Those words mark a major turning point in the American space program. It was one of Kennedy's first public challenges to the nation, that America send a man to the moon before the close of the 1960s.
Kennedy sounds assured in the speech. But that confidence belies serious reservations the president had about the American space program, even as he was trying to sell the nation on the most ambitious scientific mission ventured to date.
In a 1963 White House recording, released Wednesday by the John F. Kennedy library, Kennedy questions what became the basic tenets of NASA's success.
"Do you think landing a man on the moon is a good idea?" Kennedy asks then-NASA administrator James Webb.
Kennedy seemed to be seeking affirmation, even support, for what he was asking the nation to undertake. And he had obviously recognized the answer's political implications.

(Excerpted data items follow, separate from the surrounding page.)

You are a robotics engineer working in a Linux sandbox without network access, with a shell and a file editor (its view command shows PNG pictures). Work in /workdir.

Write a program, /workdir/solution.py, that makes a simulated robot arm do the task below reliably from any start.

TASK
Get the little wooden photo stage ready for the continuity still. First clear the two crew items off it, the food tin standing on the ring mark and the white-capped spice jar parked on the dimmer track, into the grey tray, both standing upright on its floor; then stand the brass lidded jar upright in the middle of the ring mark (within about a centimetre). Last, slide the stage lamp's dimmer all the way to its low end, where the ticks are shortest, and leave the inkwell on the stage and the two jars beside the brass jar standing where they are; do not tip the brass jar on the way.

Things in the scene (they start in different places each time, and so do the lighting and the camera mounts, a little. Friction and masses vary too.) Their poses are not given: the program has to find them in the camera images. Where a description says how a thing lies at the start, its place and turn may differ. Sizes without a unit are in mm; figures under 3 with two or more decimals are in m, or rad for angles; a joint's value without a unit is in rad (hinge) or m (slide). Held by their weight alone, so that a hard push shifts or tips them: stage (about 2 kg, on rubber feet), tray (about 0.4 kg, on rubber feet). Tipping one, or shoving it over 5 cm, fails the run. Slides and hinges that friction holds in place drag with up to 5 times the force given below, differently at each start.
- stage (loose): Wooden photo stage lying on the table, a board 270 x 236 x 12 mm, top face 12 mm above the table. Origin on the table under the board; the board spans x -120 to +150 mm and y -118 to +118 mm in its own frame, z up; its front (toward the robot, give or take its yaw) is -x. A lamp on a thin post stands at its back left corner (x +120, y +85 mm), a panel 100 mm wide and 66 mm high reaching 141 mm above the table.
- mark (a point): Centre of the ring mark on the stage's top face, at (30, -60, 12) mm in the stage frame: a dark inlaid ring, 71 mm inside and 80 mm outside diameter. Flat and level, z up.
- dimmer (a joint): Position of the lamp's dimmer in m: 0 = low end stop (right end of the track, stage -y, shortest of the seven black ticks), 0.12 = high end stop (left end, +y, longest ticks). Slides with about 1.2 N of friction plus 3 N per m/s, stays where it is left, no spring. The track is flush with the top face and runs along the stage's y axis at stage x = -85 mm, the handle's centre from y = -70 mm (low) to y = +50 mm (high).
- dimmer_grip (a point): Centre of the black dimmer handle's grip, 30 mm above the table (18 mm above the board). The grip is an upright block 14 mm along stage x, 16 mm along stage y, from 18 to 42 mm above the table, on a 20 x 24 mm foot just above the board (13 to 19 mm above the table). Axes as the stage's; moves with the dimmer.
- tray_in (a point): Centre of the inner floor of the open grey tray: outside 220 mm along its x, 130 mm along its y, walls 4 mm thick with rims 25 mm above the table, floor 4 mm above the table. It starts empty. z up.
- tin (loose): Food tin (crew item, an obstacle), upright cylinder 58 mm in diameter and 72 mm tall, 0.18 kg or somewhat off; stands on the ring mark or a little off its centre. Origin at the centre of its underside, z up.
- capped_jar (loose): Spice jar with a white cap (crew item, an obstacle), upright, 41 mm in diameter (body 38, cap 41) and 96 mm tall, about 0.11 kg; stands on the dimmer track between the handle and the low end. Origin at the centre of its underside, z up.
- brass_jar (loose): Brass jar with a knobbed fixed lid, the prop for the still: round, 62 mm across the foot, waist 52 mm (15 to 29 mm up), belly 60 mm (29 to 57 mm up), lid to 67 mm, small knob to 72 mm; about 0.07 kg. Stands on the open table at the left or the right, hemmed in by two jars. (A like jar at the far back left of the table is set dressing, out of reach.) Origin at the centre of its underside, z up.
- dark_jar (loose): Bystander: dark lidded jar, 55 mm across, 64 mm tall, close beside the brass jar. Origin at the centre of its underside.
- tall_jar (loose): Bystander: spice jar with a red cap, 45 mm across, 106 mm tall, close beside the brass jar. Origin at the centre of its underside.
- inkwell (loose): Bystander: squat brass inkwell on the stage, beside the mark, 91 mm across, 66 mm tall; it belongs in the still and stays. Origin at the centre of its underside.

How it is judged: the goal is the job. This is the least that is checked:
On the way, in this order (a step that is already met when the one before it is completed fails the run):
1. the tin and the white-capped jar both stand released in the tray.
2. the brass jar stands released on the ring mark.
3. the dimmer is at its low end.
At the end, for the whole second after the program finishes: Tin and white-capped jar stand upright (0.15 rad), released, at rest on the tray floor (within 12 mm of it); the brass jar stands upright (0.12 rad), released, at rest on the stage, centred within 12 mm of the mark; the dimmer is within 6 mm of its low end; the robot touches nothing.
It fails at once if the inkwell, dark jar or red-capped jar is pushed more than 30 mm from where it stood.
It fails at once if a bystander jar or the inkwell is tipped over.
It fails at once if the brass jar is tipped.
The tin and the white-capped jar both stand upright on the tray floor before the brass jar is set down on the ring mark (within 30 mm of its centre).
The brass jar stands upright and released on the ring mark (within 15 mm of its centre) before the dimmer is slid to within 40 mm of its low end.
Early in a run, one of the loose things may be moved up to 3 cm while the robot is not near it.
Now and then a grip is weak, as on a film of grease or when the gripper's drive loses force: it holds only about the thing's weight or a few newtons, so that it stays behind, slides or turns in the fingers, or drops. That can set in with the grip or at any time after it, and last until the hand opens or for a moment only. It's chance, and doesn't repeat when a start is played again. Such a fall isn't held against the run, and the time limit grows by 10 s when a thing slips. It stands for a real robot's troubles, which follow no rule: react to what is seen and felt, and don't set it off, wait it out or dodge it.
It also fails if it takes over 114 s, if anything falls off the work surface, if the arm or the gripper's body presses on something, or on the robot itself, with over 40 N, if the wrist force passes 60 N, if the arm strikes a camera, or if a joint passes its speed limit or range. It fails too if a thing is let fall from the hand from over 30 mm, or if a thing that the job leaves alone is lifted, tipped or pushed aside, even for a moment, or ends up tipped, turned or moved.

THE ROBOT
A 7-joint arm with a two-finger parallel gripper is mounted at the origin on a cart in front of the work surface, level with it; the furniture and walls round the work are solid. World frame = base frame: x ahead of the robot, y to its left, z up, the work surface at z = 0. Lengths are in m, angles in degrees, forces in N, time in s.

In the recording, Kenneday asks Webb, "If I get re-elected, I’m not — we’re not — going to the moon in my — in our — period are we?"
"No," Webb replies. "But I will tell you what will be accomplished while you're president, and it will be one of the most important things that's been done in this nation: a basic need to use technology for total national power."
Total national power, Kennedy notes, in the midst of the Cold War.
"But it seems to me what we’ve got to try and do," Kennedy says, "we’ve got to wrap around in this country a military use for what we’re doing and spending in space. If we don’t, it does look like a stunt and too much money."
Kennedy asks Webb whether the mission can be done cheaper. Webb again tells him no, but goes on to reassure the president that America's future must include manned space exploration. Kennedy agrees.
"I think this can be an asset, this program," Kennedy said. "I think in time, it’s like a lot of things, this is mid- journey and therefore everybody says ‘What the hell are we making this trip for?’ But at the end of the thing they may be glad we made it."
Which of course, the United States was, when Neil Armstrong set foot on the moon, July 20, 1969.
This segment aired on May 25, 2011.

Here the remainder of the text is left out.